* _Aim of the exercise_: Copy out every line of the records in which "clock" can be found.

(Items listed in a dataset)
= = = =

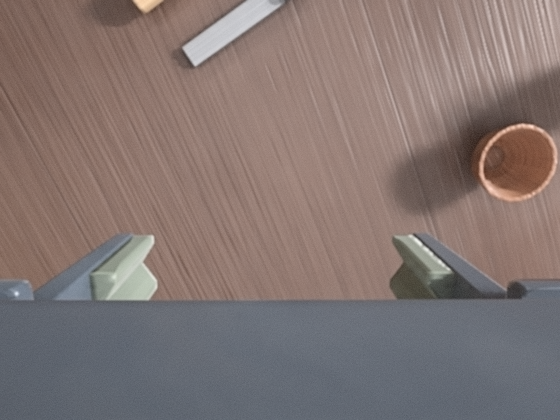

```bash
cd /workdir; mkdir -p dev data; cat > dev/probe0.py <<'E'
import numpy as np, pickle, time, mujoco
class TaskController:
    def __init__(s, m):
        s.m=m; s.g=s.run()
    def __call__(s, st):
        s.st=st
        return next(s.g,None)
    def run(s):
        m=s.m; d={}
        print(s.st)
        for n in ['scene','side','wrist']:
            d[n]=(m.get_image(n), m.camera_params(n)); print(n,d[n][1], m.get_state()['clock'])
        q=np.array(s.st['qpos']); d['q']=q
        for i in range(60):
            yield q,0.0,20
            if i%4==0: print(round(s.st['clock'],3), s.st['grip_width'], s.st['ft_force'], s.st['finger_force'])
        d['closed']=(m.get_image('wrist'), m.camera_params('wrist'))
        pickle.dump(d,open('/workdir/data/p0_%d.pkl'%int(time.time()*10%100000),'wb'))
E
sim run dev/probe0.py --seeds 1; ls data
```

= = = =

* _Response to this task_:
            d[n]=(m.get_image(n), m.camera_params(n)); print(n,d[n][1], m.get_state()['clock'])
            if i%4==0: print(round(s.st['clock'],3), s.st['grip_width'], s.st['ft_force'], s.st['finger_force'])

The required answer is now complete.